Alexander Khinstein, Deputy Chairman of the Parliamentary Committee on Security, has proposed the bill as a set of amendments to the Russian criminal code, which would allow for the employment of prisoners at regional enterprises located far away from federal prisons. The bill would make it possible for any legal entity to employ prisoners. At the moment, Russian law allows for prisoners to work only within their penal colonies.

In order for the prisoners to remain incarcerated at the place of their employment, Khinstein calls for another amendment allowing the “formation of isolated zones which function as penal colony settlements outside the correctional facility, allowing for the labor adaptation of convicts.”

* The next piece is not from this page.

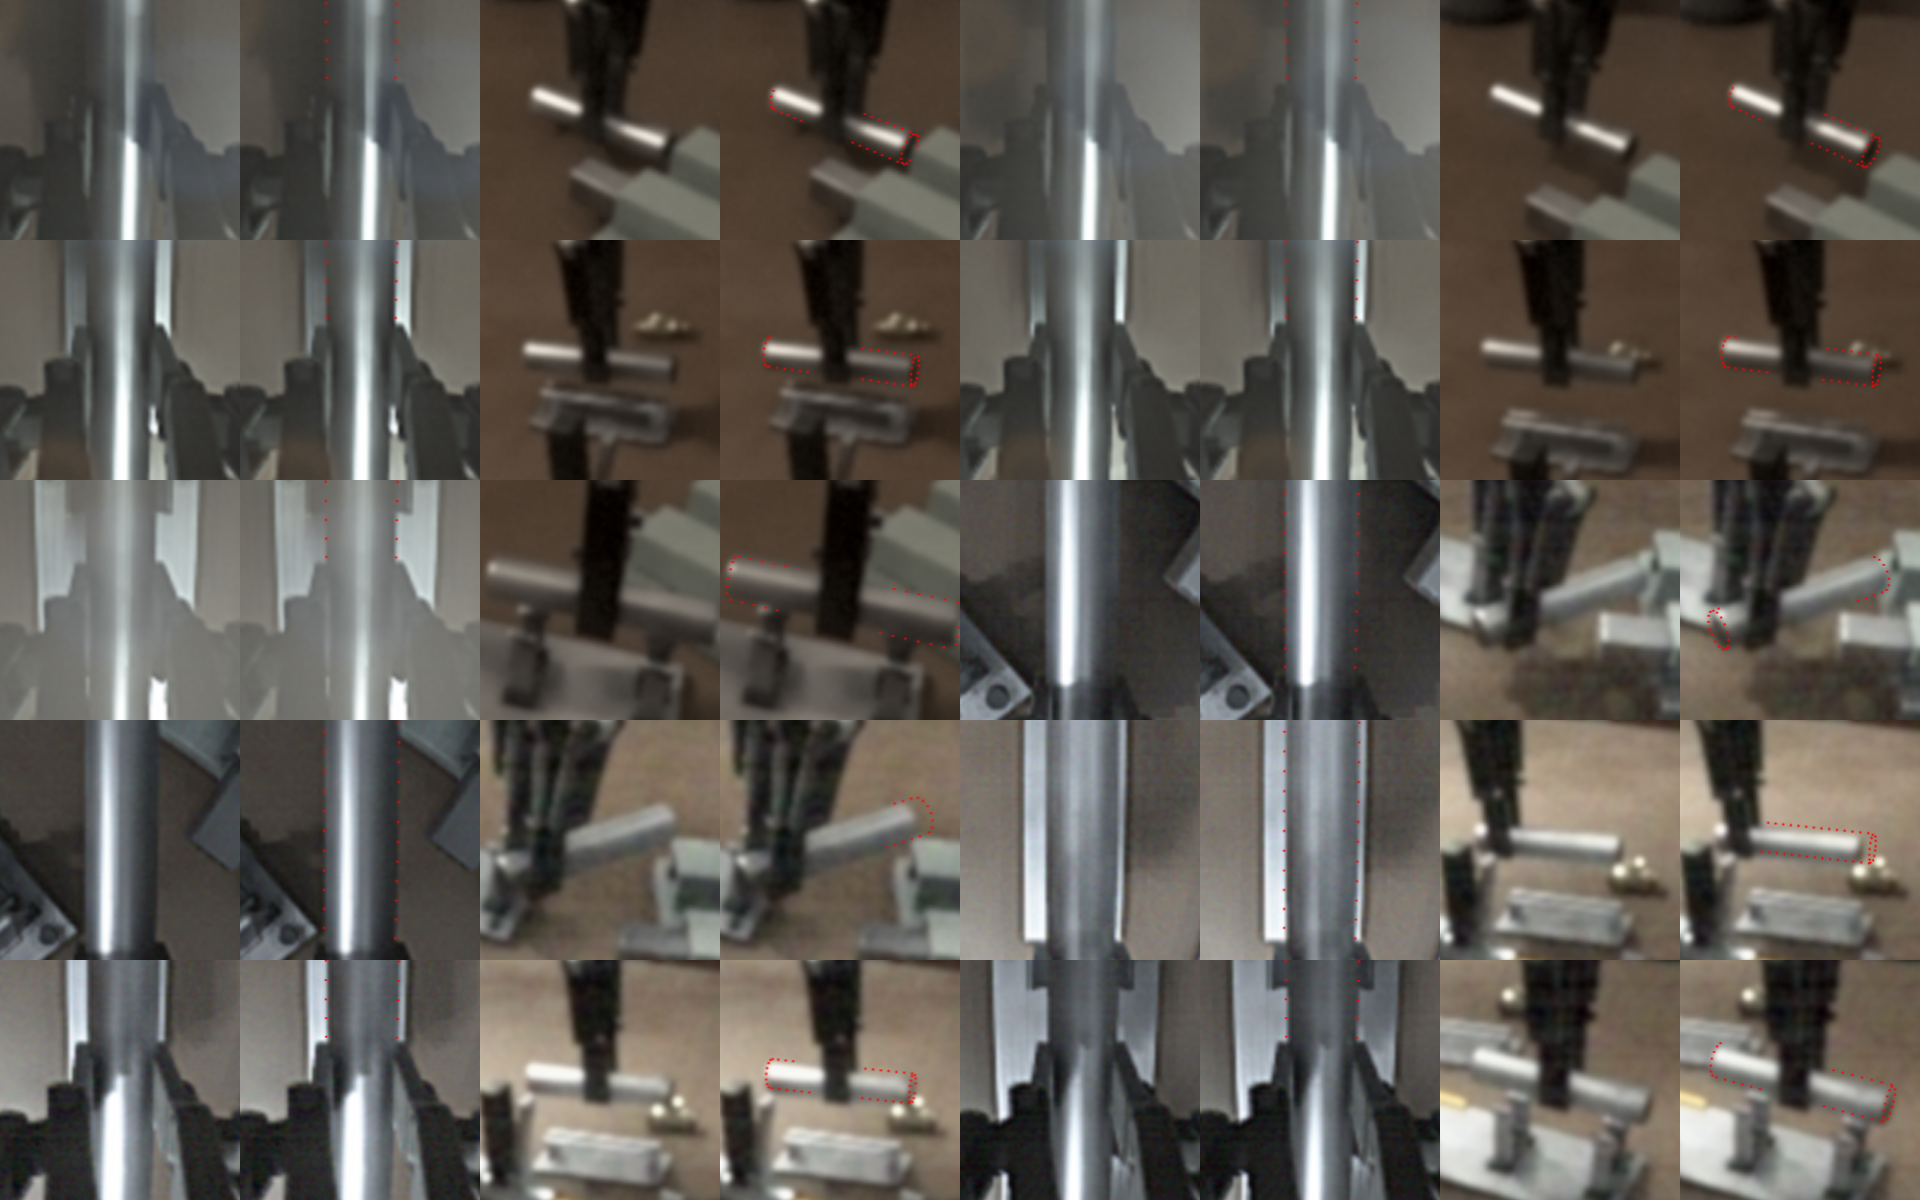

The heads of the Federal Penitentiary Service of Russia support the proposals, yet Federal Penitentiary Service deputy director Analoliy Rudyi says that the correctional facility and the construction site employing prisoners must be located within the same region of Russia. “We are not looking at the possibility of shuttling in prisoners from all over the country,” he said.

The new norm applies to prisoners who are serving terms in penal colony settlements and to those who have been convicted to compulsory correctional labor. According to the Federal Penitentiary Service of Russia, there are 39,414 people incarcerated in 128 in penal colony settlements in 2015.

Kommersant

Prisons were a major source of labor in the Soviet Union from the 1930s to the 1950s. Prisoners participated in the construction of almost all large-scale industrial and transportation sites built in that period.

The newspaper Kommersant notes that prison labor is used by private and public enterprises in the USA, Germany, and France, among other countries.

In Russia, the daily revenue of prisoners in penal colony settlements does not exceed 218 rubles ($4.38), and thus the monthly earnings of prisoners are below minimum wage.